Public confidence in higher education has plummeted over the last eight years, a new poll from Gallup has found, as tuition costs rise, enrollments dwindle and universities become increasingly politicized.
Only 36% of Americans have a “great deal” or “quite a lot” of confidence in higher education, according to the June poll. That number is down from 57% of Americans in 2015 and 48% in 2018.
The majority of 2023 respondents, 40%, said they had “some” confidence in higher ed, while 22% said they had “very little” confidence. In 2015, just 9% of respondents had “very little” confidence.
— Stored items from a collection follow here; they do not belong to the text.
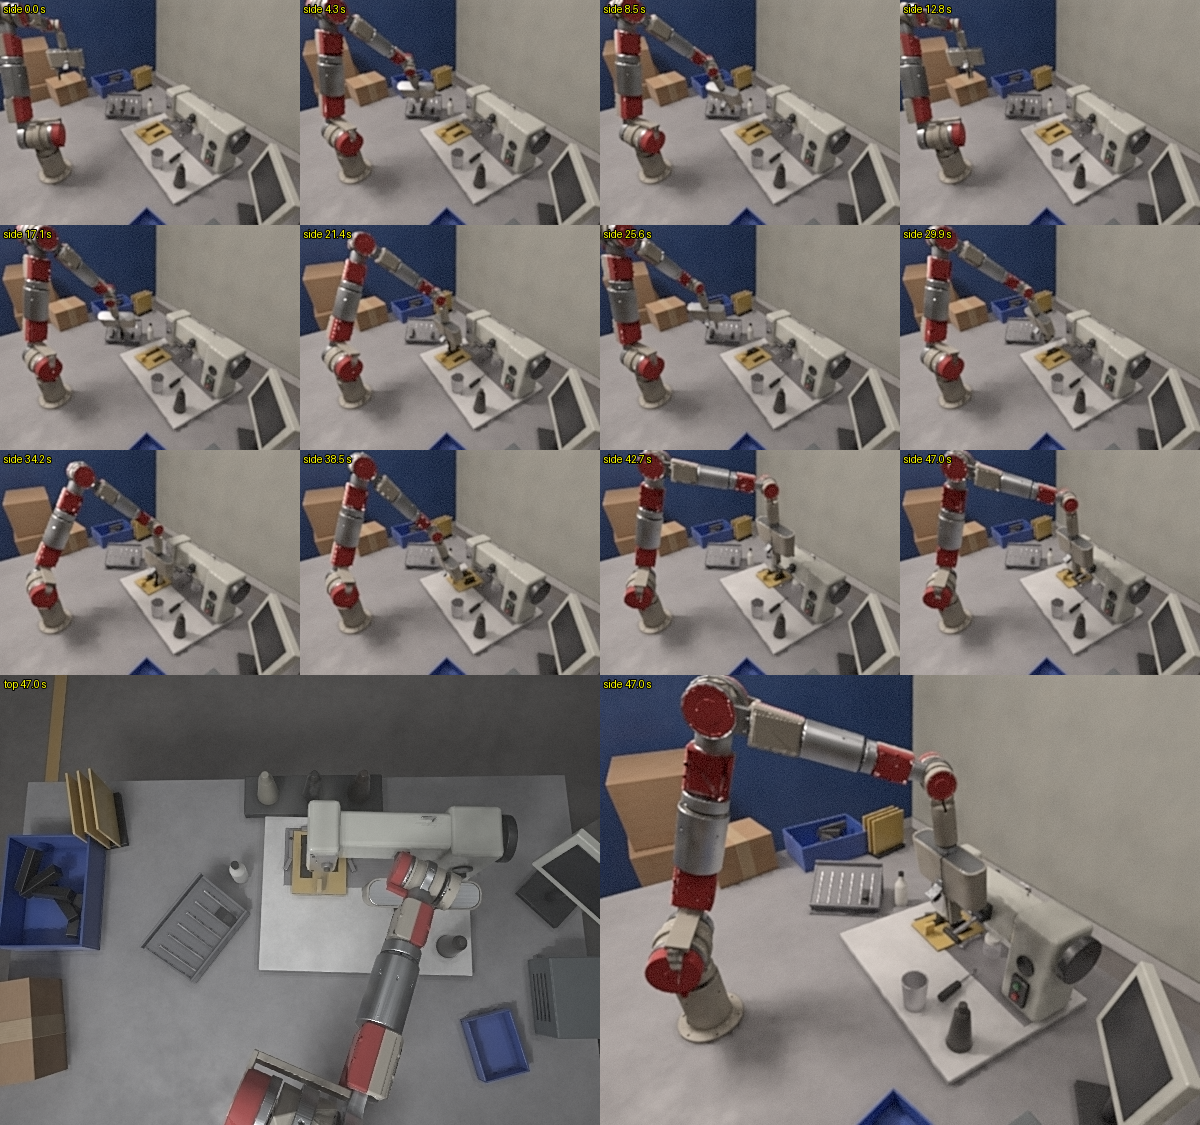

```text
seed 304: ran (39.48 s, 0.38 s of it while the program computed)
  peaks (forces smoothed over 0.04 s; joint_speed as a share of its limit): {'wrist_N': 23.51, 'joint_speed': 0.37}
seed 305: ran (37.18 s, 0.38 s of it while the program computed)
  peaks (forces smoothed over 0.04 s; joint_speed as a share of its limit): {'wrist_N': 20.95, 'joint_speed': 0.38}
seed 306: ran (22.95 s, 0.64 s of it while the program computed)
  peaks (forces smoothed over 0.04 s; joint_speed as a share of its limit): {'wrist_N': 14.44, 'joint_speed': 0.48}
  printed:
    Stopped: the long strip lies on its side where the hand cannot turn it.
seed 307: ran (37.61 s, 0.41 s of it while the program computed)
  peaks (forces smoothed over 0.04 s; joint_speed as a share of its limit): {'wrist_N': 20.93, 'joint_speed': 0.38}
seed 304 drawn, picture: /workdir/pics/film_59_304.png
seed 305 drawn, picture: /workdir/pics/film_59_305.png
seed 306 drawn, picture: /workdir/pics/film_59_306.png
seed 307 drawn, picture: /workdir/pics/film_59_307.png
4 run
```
Declines happened across the board and were not isolated to one particular political group, education level, age or sex. That fact stands out, said Zach Hrynowski, a senior education research consultant at Gallup.
“Sometimes when we do these polls and we see declines in the overall numbers, it's generally due to changes in one subsection of the population,” Hrynowski said. “In this case, higher education is losing ground, not only with folks that you might think of as generally being a little bit less favorable to the institutions, but also among the bedrock of support: Democrats, those who have a degree already (and) young Americans.”
Republicans had the steepest drop in confidence among political groups: Only 19% reported a “great deal” or “quite a lot” of confidence in 2023 compared to 56% in 2015.
During the same time period, Democrats reported a 9% drop in confidence (from 68% in 2015 to 59% in 2023) and independents saw a 16% decline (from 48% in 2015 to 32% in 2023).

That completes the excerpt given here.